All month long we will be featuring speaker’s abstracts for the upcoming Equine History Conference: Why Equine History Matters.
The Symbolic Equine in the Early Medieval Gallic-Germanic Borderland
Julia F. Crisler, UC Santa Barbara
In the late-seventh century, Dado, bishop of Rouen, penned a biography of his close friend, the recently deceased Bishop Eligius of Noyon-Tournai. This vita aided in propelling Eligius to sainthood, known as Éloi in France and Flanders, where he became inextricably linked with several miracles involving horses. Roughly a century-and-a-half before Eligius performed these equine-centric miracles, the pagan Childeric I was buried, surrounded by three pits containing the bodies of twenty-one horses in the same site where Eligius would later be revered.

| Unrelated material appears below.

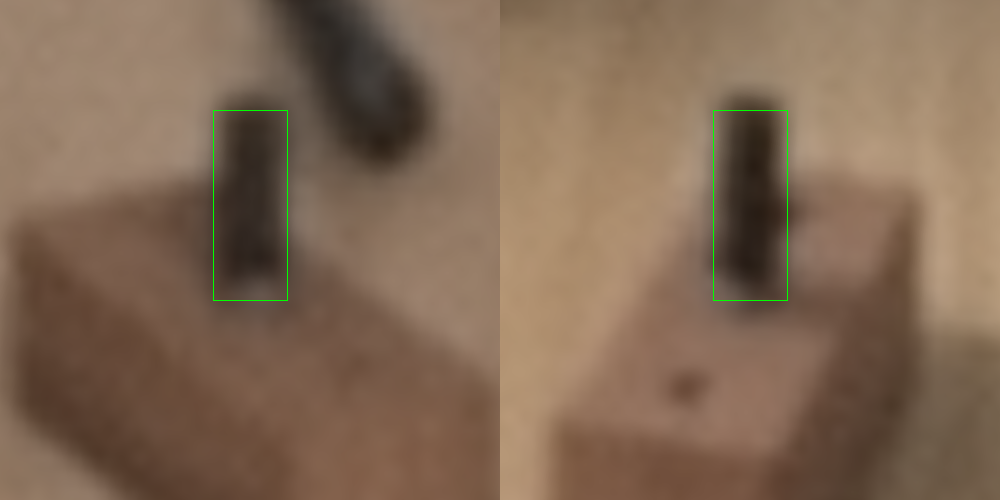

Meanwhile, the Late Roman Empire was importing a great deal of their stock horses from this region of Northern France. This paper explores this turbulent migration period and the role that horses played in the
formation of medieval identities, particularly in the border region between Germania and Gaul. The study will utilize not only written sources but will make extensive use of archaeology and art history to elucidate the importance of the horse and its symbolism to Romans, Gauls, Geramanics, and Steppe immigrants, as well as the many hybrid cultures that remained rooted in an equestrian base in Early Medieval/Late Antique Northern Gaul.